In a statement to TVO Today, a spokesperson for the Minister of Education wrote that “the Core Education Funding model continues to provide the same level of funding for school libraries including for teacher librarians with no funding reductions to school libraries. Through this process, funding was realigned but not reduced in any way.”
The past two decades have also seen a steady loss of interest in reading from Ontario students. In 2018, just under 45 per cent of students in Grades 3 and 6 reported that they liked to read; more than a third of them said they are “not good readers most of the time.”
A report by the Ontario Human Rights Commission concluded these figures suggest that “current approaches to reading are failing to teach many students to read, and to promote reading confidence and a love of reading in many more.”
Burch-Jones, who also administers the Forest of Reading program for middle-school students — the largest school-based reading program in Canada — says school libraries are key to getting students to re-engage with reading.
“The reality is that the school library is the one place in the school where students have access to find what really interests them,” she says. “That’s where they have the ability to build the one critical skill that is the foundation for all other subjects. We talk all the time about kids needing to develop a love of reading, but the reality is that if they are not good at reading, then they’re going to struggle to be successful anywhere. And they’re not going to be interested in reading unless they have something they want to read.”
Boards doing “much more with much less”
“It’s a very real possibility that, in the near future, schools will not have a school library unless we make real changes and unless we become aware of the situation and the opportunities to make change right now,” says Michelle Arbuckle, executive director of the Ontario Library Association.

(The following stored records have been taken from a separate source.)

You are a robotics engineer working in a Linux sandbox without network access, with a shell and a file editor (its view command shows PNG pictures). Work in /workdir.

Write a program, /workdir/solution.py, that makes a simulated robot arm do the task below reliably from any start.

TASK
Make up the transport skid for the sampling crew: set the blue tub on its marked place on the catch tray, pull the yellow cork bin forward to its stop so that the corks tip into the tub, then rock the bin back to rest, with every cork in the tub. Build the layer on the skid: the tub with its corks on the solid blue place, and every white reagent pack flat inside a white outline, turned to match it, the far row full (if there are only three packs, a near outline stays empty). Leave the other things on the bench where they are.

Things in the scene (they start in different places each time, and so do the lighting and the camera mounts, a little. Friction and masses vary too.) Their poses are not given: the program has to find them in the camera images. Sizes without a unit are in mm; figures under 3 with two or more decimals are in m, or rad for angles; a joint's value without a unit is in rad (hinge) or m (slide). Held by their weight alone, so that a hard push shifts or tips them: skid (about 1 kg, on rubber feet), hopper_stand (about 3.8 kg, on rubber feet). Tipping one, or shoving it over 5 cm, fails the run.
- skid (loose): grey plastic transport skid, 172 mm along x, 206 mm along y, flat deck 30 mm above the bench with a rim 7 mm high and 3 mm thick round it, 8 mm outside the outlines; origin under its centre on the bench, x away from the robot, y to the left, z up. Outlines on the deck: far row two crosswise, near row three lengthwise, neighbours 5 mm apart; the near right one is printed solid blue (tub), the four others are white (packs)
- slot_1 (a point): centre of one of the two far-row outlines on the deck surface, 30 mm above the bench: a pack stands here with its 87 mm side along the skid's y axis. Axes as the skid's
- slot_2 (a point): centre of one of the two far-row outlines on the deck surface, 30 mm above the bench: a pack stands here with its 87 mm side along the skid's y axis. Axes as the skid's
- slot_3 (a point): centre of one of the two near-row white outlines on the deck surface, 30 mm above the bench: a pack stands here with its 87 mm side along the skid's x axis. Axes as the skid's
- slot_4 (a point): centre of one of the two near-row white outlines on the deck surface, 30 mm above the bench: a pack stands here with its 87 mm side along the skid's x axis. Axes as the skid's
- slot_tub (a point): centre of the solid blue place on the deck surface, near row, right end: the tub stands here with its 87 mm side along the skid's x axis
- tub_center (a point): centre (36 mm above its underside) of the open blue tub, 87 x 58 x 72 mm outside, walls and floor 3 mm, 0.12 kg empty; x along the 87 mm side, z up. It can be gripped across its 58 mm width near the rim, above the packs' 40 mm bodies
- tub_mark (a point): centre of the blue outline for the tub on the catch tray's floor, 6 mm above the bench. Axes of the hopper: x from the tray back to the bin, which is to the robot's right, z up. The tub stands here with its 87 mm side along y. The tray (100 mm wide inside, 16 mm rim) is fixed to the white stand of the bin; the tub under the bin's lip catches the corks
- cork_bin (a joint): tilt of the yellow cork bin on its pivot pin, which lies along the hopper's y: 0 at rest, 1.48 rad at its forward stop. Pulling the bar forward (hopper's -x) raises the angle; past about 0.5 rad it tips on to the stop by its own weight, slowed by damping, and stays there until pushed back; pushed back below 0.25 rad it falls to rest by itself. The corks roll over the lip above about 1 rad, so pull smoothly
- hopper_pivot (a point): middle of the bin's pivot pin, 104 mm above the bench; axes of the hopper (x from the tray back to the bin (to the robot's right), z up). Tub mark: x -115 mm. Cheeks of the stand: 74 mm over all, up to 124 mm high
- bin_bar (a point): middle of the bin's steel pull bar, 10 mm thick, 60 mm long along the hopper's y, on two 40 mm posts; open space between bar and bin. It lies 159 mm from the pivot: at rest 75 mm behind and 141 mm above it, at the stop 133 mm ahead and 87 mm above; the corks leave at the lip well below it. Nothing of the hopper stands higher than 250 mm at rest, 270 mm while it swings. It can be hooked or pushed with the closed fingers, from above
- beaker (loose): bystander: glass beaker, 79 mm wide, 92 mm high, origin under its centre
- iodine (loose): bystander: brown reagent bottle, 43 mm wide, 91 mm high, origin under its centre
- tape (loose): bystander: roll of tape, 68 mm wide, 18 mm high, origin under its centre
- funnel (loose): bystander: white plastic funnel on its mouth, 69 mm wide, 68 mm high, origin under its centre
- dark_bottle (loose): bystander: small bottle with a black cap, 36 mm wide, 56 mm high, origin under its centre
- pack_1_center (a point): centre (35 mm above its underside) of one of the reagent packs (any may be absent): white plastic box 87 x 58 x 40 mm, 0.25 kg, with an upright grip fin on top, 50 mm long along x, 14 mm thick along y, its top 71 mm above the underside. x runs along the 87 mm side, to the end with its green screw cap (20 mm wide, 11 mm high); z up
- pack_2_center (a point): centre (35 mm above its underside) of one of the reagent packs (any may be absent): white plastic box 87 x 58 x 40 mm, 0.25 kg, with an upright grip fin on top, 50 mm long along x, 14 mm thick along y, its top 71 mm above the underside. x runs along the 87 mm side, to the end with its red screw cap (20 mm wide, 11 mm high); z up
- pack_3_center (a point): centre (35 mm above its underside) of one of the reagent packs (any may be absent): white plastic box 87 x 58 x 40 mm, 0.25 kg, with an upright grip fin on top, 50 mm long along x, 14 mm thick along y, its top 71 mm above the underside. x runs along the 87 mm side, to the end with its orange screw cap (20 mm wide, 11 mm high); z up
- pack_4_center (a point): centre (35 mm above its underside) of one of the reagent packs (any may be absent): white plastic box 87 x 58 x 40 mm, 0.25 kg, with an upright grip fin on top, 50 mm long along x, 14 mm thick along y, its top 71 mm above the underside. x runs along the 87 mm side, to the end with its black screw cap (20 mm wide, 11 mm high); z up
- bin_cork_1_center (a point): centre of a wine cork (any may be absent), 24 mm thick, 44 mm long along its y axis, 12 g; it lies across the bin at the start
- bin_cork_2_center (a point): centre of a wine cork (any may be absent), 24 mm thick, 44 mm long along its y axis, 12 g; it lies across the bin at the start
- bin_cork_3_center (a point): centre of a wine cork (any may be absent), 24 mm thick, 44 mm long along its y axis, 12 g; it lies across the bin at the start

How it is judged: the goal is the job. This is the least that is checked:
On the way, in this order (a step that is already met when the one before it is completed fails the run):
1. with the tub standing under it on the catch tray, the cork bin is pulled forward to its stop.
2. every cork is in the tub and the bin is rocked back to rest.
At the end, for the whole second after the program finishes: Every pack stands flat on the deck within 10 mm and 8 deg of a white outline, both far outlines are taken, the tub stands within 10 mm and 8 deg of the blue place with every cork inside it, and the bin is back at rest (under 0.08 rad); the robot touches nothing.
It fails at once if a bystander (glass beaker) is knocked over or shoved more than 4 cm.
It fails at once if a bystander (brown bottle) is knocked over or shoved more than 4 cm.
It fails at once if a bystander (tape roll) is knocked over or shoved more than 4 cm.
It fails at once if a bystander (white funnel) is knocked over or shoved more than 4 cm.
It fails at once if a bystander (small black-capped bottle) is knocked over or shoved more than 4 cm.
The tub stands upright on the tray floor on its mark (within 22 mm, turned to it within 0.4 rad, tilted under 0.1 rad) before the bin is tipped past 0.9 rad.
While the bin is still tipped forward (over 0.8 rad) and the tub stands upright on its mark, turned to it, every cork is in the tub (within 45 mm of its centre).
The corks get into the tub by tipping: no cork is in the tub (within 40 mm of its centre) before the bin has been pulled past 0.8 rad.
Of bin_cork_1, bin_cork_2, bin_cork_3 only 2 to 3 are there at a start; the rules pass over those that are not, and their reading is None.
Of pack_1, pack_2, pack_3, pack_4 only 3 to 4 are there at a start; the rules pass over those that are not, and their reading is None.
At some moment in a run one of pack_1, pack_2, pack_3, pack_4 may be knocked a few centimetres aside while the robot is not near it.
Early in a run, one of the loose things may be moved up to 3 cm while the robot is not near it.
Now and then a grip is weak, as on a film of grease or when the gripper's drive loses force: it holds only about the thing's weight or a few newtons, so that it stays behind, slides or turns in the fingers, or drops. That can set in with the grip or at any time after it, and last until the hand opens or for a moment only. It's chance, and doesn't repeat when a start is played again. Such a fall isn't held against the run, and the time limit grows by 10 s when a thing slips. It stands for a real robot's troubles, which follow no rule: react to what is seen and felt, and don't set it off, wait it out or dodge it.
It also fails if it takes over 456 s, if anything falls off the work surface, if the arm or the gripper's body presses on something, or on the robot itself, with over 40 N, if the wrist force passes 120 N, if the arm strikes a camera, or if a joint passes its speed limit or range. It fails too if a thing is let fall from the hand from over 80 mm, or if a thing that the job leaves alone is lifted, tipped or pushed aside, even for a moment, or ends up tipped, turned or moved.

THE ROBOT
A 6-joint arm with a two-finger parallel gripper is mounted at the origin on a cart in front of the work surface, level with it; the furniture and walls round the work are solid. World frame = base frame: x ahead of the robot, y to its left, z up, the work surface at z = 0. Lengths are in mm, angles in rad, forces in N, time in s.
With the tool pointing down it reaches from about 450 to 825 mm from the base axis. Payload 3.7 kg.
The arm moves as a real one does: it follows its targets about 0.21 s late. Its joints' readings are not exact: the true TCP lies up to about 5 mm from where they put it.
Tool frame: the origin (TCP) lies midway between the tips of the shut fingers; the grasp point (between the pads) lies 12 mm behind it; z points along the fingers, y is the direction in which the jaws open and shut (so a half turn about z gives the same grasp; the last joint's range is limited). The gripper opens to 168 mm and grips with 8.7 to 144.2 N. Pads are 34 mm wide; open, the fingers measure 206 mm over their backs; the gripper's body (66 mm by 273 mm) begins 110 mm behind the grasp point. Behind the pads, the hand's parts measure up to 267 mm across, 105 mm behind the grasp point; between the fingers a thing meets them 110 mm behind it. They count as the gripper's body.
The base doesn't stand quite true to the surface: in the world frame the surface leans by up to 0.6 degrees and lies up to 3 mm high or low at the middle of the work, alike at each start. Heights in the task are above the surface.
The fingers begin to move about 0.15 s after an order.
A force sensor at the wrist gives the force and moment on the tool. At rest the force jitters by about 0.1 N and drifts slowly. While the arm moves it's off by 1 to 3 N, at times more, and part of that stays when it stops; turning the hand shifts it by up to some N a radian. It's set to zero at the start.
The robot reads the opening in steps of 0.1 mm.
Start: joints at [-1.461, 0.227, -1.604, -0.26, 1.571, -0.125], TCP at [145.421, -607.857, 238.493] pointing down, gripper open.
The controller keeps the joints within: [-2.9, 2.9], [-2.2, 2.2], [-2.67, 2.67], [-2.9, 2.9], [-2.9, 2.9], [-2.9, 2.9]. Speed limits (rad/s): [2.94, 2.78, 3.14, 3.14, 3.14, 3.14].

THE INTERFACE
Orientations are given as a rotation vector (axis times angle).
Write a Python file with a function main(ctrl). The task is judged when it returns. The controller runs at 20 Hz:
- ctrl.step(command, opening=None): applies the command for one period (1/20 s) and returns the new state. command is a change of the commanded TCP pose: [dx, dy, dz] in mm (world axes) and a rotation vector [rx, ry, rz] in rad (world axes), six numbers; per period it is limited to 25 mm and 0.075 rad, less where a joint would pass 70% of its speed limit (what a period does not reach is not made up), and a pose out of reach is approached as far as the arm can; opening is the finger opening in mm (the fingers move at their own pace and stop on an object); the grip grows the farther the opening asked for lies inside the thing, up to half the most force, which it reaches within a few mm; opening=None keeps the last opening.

In the short-term, Arbuckle and the OLA are asking for the province to do the following to protect school libraries:
“First, we’d like the minister of education to identify school libraries and library staff as an investment that school boards are expected to make,” she says. “Second, to fully protect that allocation so that every board is expected to invest all of that money as per that allocation. And third, to restore accountability measures.” Until then, teacher-librarians such as Johanna Gibson-Lawler will continue to be reassigned or laid off, and Ontario students will continue to bear the brunt of the downstream effects of losing their school library.
It is an impact that, she says, will be especially pronounced as students increasingly turn to the internet.
“In this age of misinformation, the teacher-librarian is the one that is going to teach kids that not everything they read on the internet is real, how to validate sources, how to differentiate between truthful and fake news, how to be good digital citizens,” she says. “This makes the role of the teacher-librarian especially critical.”
She also cautions against placing the blame for this loss of access entirely on school boards.
“It’s not the boards — they’re really trying to do much more with much less,” she says. “As much as this government is touting that they’ve increased the funding, it’s not keeping up with inflation. We need dedicated funding to help drive where education is going in a consistent manner.”
She recalls one conversation with a superintendent from another school board about this situation.
“She said, very clearly, the minister has set us all up to fail. That’s really what it comes down to,” Gibson-Lawler says. “So I don’t blame our board or any boards. It’s the ministry that has completely let Ontarians down with how this funding is shaking out.
Kunal Chaudhary is a journalist and editor based in Toronto.